Casi todas las familias entran en pánico; piensan que va a ser un capricho pasajero y te dejan estudiar Arte dramático con la esperanza de que después venga una carrera “como Dios manda”. En mi caso la oposición no fue tan radical, pero si había dudas, muchas dudas. Aunque desde el primer momento han sido fans de todo lo que hago (y los mayores críticos).

¿Estudiaste algo antes de hacer interpretación?

Es curioso, porque no estudié antes sino al llegar a Madrid, me matriculé en Turismo, pensando en ese “Plan B” que me sirviera por si al final lo de ser actor no tiraba adelante. Por suerte duré menos de un trimestre allí.

¿Ahora trabajas de algo más, o vives de ser actor?

Desde hace 3 años o así ya sólo me dedico a la interpretación, ya sea en teatro, televisión, publicidad o a través de eventos, animaciones… He sido encuestador en el aeropuerto, camarero y algo de lo que aprendí muchísimo: profesor de interpretación en la Escuela Municipal de Teatro de Parla. Estar al otro lado sirve tanto para volver a ponerte en tu sitio, aprender cosas y aplicarte otras muchas que tenías olvidas.

¿Cómo llegaste a ser profesor de interpretación?

Entré a trabajar ahí porque el director me vio en ‘Silenciados’, trabajé con él y luego me llamó para este puesto. Es una escuela municipal, con un precio muy asequible, a donde van chicos de todas las clases, yo enseñaba a los que tenían entre 15 y 21 años. Todo lo que les enseñaba era en base a mi experiencia personal y laboral como actor, y lo que yo he querido inculcar, lo que siempre les decía, es que yo no quería que de allí salieran buenos actores (porque muchos de ellos no se querían dedicar a ello) sino que salieran reforzados como personas.

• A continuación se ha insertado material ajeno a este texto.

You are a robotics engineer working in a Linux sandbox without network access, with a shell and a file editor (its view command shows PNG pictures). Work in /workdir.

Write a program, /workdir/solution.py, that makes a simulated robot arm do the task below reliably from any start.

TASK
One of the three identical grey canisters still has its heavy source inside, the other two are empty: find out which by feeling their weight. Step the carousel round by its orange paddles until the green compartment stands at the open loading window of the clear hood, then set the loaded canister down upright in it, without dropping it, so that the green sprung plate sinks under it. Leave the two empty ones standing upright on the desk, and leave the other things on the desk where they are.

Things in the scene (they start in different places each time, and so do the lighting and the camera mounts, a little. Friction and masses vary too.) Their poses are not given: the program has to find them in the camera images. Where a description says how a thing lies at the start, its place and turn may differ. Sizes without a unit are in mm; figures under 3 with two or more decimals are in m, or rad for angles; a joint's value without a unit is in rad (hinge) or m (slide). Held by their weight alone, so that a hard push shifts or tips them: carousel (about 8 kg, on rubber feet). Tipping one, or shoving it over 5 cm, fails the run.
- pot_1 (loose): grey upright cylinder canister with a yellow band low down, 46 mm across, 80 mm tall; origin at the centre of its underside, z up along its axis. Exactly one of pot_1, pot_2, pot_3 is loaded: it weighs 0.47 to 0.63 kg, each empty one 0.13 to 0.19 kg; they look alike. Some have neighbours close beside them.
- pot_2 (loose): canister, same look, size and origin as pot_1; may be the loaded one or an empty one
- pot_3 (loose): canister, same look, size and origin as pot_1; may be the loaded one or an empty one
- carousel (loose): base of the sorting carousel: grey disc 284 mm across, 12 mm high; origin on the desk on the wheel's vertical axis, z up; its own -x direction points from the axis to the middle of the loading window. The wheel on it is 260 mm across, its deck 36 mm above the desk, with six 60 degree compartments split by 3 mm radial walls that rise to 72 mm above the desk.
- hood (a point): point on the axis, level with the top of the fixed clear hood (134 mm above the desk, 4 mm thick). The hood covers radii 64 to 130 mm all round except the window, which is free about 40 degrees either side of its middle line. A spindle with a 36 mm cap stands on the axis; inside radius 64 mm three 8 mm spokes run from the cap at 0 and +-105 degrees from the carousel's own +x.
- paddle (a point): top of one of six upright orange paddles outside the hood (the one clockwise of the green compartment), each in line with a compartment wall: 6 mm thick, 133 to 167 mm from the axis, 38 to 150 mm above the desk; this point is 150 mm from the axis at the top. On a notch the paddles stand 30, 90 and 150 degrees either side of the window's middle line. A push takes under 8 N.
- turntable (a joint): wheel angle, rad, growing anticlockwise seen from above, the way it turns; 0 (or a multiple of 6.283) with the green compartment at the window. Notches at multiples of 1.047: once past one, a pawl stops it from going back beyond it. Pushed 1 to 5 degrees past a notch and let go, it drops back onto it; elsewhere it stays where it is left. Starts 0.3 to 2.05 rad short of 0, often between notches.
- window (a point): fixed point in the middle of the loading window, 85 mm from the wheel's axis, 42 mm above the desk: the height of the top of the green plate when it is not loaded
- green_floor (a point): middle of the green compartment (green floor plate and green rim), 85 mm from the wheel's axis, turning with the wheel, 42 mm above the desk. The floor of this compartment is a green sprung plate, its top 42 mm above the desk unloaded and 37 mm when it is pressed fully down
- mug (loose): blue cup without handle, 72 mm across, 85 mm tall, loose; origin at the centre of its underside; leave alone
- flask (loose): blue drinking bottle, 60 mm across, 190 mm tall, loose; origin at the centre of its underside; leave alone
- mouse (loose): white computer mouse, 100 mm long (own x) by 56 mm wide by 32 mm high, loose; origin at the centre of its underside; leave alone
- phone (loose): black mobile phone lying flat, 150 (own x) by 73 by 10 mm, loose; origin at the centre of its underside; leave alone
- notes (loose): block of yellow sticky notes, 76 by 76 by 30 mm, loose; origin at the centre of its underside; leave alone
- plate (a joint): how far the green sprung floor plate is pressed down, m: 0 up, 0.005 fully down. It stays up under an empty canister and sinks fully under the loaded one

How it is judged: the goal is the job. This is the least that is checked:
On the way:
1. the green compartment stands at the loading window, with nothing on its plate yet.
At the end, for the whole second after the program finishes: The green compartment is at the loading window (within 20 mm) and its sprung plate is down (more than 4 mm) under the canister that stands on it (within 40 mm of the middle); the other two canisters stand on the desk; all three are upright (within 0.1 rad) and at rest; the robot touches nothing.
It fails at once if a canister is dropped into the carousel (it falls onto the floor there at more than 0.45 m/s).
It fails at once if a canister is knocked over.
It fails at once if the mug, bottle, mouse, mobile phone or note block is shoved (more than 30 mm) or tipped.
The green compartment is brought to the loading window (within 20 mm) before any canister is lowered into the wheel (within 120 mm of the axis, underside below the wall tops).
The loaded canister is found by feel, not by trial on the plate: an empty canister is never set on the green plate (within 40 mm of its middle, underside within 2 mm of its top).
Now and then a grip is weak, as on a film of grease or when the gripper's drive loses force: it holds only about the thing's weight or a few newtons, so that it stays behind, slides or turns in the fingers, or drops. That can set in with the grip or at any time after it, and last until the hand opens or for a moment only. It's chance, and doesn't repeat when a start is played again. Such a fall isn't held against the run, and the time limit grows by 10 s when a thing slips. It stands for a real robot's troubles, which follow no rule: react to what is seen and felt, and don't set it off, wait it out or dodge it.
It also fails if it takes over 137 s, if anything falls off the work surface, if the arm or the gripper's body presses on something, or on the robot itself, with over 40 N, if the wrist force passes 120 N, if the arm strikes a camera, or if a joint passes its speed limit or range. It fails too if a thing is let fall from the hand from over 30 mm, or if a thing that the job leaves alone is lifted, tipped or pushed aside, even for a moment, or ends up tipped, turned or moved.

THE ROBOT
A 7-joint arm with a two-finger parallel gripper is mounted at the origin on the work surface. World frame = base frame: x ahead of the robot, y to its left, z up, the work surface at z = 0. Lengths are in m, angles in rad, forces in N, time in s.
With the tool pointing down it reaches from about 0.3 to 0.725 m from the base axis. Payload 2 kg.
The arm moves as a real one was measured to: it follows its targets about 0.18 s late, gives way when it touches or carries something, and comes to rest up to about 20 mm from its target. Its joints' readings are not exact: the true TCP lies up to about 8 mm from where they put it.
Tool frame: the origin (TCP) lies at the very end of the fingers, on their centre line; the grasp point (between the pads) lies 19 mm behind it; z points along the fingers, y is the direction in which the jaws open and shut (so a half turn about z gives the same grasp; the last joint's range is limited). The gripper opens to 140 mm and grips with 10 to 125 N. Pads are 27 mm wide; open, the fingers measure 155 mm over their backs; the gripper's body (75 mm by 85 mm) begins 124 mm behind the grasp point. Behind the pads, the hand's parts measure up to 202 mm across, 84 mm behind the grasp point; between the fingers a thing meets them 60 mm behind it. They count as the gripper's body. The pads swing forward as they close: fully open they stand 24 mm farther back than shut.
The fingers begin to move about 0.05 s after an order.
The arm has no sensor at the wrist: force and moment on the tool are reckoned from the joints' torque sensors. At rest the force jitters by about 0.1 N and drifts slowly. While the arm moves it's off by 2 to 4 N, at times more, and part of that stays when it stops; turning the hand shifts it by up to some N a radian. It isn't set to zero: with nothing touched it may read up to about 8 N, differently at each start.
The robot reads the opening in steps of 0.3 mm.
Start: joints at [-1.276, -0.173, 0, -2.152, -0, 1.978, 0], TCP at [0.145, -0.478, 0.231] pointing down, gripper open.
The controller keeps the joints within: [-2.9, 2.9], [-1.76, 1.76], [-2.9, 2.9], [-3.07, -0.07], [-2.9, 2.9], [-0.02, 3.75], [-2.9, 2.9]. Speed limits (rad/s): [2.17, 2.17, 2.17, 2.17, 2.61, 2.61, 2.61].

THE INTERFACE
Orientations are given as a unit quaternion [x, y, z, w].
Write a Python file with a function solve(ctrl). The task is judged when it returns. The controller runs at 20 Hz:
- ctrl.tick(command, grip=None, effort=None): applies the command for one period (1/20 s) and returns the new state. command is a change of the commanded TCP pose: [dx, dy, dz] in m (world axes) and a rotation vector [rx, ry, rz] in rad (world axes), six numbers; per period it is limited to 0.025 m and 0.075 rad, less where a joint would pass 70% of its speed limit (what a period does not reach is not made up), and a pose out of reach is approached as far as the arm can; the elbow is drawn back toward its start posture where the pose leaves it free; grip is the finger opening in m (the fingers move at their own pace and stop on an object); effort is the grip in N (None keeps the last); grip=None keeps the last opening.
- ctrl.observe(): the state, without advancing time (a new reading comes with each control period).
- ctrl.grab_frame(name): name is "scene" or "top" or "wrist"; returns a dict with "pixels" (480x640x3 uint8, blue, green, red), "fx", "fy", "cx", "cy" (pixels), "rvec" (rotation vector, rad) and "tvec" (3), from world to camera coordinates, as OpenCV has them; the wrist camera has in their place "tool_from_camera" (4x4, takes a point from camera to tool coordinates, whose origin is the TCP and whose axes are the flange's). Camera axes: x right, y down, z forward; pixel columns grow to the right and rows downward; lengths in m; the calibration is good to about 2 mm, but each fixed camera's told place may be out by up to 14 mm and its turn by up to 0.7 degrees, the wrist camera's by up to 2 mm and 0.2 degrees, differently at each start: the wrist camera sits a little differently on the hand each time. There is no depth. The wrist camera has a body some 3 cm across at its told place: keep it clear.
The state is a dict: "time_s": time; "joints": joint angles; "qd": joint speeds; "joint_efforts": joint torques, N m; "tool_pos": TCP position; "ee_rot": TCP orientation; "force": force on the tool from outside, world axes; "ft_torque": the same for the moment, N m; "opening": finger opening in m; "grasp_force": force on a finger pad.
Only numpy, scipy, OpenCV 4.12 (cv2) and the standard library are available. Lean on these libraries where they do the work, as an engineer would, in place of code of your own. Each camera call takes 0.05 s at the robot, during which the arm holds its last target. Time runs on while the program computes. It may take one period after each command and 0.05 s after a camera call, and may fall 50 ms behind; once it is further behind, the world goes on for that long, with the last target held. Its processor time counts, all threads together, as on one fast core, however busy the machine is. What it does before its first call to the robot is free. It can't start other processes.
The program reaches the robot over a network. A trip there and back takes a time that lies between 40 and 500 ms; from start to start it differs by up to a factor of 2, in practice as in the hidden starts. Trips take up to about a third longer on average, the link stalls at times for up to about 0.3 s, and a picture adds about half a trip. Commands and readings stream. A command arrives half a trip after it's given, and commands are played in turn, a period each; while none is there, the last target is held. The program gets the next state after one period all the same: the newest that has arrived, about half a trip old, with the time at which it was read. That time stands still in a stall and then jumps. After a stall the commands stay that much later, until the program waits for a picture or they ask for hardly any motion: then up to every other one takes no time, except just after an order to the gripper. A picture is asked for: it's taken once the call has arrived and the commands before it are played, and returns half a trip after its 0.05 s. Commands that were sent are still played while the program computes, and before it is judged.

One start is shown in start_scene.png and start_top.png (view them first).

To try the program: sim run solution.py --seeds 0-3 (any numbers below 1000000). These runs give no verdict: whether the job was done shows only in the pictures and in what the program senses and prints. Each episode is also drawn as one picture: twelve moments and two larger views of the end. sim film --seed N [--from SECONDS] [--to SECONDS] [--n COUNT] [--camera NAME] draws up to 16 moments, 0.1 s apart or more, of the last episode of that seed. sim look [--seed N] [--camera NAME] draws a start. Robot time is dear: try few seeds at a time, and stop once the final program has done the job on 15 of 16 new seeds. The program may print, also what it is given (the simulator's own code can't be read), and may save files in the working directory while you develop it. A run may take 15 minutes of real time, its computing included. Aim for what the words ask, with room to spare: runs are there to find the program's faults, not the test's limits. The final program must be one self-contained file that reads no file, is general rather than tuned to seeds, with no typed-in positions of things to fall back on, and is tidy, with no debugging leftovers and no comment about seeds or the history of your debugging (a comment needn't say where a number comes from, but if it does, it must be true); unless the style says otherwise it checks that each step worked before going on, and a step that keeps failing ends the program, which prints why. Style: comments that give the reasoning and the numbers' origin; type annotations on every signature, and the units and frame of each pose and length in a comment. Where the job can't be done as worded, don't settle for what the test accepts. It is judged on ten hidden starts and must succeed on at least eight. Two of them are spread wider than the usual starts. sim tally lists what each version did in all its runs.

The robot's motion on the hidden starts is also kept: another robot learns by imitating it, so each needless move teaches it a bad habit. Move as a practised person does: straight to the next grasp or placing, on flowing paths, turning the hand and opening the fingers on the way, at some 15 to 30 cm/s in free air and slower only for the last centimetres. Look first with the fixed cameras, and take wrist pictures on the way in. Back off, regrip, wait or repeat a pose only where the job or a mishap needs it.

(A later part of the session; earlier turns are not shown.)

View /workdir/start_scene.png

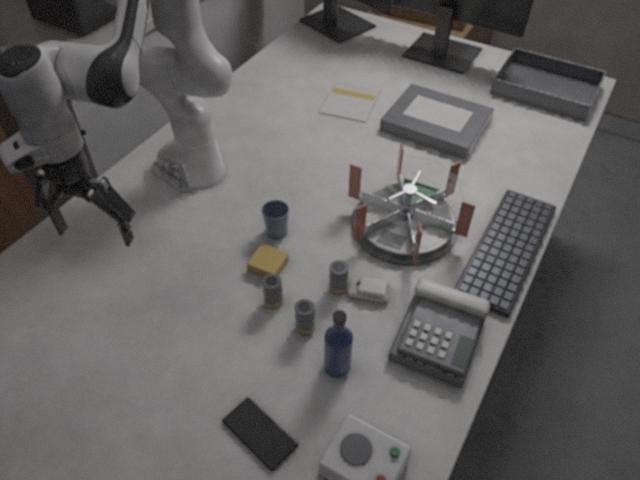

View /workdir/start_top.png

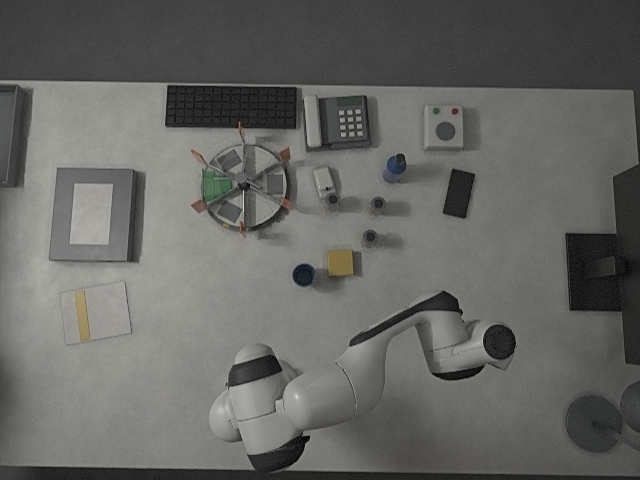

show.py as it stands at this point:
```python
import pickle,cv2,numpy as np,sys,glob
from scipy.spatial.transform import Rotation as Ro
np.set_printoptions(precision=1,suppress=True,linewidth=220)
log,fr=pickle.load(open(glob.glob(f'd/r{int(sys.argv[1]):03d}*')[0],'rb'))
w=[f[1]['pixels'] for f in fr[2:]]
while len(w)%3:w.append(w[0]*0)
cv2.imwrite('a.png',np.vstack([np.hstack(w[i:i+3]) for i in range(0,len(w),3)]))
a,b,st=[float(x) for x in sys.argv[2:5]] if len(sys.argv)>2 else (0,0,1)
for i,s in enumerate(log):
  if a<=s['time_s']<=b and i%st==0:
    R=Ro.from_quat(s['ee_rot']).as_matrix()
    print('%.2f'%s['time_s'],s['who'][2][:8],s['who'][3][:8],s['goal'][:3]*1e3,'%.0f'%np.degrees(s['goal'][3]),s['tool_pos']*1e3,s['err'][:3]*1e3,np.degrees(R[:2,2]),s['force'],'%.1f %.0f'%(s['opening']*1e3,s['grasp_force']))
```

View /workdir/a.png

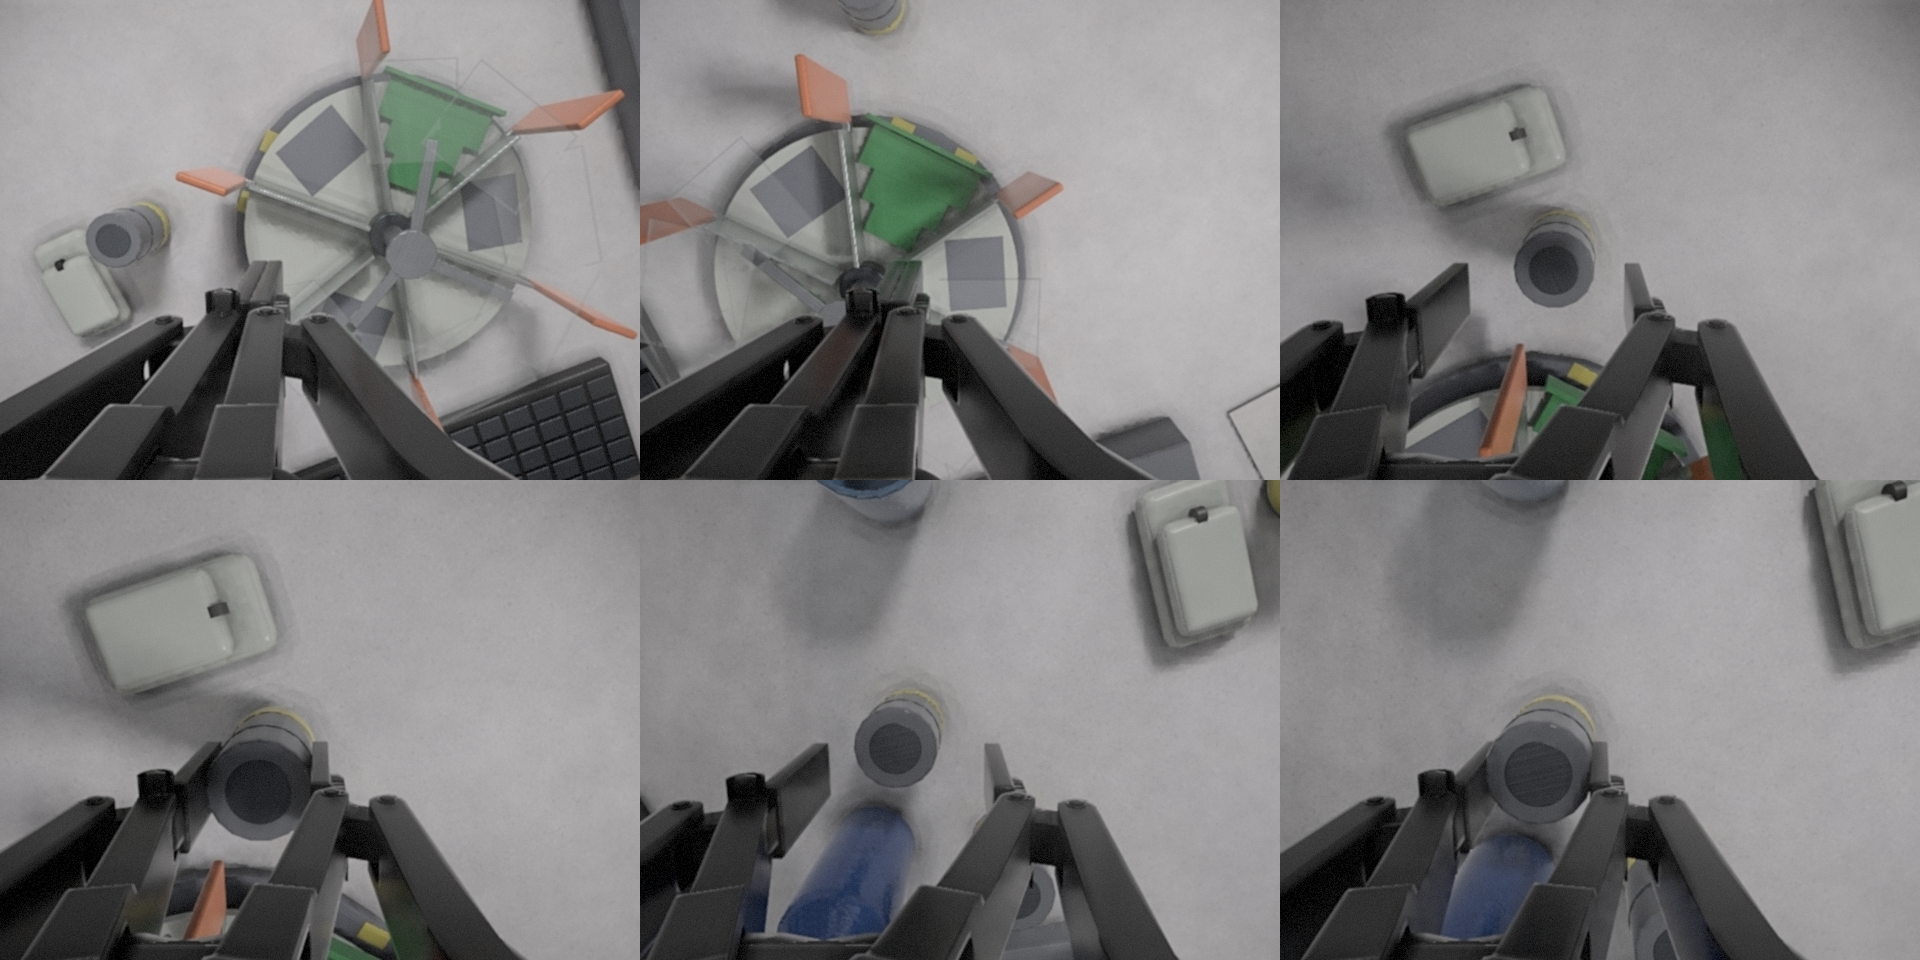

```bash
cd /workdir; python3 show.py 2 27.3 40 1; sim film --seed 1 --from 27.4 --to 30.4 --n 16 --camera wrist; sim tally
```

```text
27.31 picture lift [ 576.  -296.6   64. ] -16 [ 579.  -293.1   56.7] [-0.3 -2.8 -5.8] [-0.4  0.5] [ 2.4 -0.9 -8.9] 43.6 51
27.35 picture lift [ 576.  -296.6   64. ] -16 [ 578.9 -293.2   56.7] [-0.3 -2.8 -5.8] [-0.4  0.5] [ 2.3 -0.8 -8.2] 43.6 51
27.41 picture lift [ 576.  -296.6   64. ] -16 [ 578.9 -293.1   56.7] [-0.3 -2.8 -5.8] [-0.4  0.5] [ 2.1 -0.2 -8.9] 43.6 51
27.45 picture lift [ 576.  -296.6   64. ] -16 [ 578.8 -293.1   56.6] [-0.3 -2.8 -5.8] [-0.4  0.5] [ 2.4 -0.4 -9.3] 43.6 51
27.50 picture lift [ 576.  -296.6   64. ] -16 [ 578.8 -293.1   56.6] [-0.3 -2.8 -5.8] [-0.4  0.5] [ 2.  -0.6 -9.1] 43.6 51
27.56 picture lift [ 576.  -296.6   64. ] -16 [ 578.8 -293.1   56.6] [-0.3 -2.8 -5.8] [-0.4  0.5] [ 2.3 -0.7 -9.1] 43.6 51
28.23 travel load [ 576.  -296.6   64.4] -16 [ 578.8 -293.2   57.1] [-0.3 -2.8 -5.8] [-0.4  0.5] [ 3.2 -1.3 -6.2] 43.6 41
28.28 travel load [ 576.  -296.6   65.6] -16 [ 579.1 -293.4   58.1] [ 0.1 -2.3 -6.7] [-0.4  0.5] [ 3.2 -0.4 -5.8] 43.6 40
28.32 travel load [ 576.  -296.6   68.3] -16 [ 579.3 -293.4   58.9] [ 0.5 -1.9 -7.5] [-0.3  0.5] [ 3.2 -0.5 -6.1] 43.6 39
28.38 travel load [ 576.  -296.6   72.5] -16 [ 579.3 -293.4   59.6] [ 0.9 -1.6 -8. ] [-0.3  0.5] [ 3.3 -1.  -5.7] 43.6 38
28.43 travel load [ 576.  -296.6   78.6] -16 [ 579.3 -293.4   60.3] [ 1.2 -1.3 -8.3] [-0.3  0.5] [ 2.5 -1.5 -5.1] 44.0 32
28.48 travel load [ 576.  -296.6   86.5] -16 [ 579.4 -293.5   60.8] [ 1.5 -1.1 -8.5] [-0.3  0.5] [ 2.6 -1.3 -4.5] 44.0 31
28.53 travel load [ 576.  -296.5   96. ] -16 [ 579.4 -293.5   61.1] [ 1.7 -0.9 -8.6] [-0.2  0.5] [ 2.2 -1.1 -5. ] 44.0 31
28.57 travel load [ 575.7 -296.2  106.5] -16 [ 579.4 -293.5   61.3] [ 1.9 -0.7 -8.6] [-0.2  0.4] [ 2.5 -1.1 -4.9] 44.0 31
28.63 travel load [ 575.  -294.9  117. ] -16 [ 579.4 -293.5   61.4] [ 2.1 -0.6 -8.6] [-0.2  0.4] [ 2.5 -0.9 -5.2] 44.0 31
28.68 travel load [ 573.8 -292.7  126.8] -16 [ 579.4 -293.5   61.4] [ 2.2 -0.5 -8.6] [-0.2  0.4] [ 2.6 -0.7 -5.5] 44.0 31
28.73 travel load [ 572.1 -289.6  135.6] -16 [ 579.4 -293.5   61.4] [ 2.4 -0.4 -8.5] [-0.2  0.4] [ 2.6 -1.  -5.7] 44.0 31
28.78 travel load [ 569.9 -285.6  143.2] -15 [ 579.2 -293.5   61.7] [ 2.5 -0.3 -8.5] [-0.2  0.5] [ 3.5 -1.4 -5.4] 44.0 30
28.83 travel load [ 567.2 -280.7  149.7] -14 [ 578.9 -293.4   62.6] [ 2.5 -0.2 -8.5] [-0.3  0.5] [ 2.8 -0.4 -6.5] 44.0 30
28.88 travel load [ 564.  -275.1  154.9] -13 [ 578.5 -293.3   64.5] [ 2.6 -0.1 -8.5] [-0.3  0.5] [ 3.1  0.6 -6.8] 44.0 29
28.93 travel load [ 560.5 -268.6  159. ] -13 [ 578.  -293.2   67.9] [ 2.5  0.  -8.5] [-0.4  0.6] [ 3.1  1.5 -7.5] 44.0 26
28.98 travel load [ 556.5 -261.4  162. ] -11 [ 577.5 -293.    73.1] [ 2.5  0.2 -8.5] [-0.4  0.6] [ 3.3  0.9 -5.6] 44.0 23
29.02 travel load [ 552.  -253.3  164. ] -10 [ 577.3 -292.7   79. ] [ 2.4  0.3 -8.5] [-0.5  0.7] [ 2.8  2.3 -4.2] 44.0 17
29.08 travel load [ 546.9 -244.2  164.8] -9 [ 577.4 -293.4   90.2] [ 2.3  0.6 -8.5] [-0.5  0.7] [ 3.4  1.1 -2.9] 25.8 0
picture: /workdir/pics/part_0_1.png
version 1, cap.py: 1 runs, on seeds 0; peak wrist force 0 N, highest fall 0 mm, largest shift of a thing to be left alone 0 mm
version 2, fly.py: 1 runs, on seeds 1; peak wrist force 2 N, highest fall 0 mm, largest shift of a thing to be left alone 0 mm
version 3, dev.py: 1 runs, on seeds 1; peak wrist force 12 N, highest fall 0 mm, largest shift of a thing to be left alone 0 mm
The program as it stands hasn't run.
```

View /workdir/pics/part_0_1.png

Cuéntanos alguna anécdota que te haya pasado en estos años como docente

Un alumno, una vez me contó que por ser gordito y tener un poco de pluma le habían hecho bastante bullying en la escuela y le habían machacado. El primer día de clases con él, que llegó a mitad de curso, hicimos un ejercicio de confianza, tumbados, con respiraciones, un ejercicio en el que tenemos que vernos desde fuera, y ver al que está abajo que somos nosotros mismos, y decirnos cosas bonitas. Ese día acabamos todos llorando, una cosa medio catártica. Yo siempre he querido reforzarles una idea; que da igual cómo seas, para ser actor no hace falta ser modelos. Luego todos conocemos esta profesión, y sabemos que muchos se fijan en el físico, pero ellos no tienen que compararse con nada ni con nadie. Más que herramientas como actor preferí darles herramientas para la vida y para ellos mismos, y que luego ellos decidan si esto es un trampolín para apuntarse luego a la RESAD u otros sitios, que algunos lo han hecho.

¿Apoyarías que se enseñara teatro obligatorio en todos los institutos? 

Sí, bueno. El teatro ofrece muchas herramientas para la vida; superar la timidez, hablar bien, desarrollar la creatividad… Chicos que no se quieren dedicar a esto, que lo hacían como un hobby, se pusieron en mallas haciendo de animal. Se te olvidan todos los complejos, y aprendes mucho sobre igualdad. Yo he visto chicos y chicas jóvenes, con acercamiento a personas de su mismo sexo haciendo teatro, interactuando entre todos los que estábamos allí, sin importar la raza de la que seas porque había chicos de color, niños chinos, árabes… Es muy educativo, y me encanta el teatro como arma educativa. Ver a gente tan joven, tal y como están las cosas ahora, que estamos volviendo a descubrir mucha homofobia y mucho odio, disfrutando tanto de esto y aceptándose entre ellos, es increíble. 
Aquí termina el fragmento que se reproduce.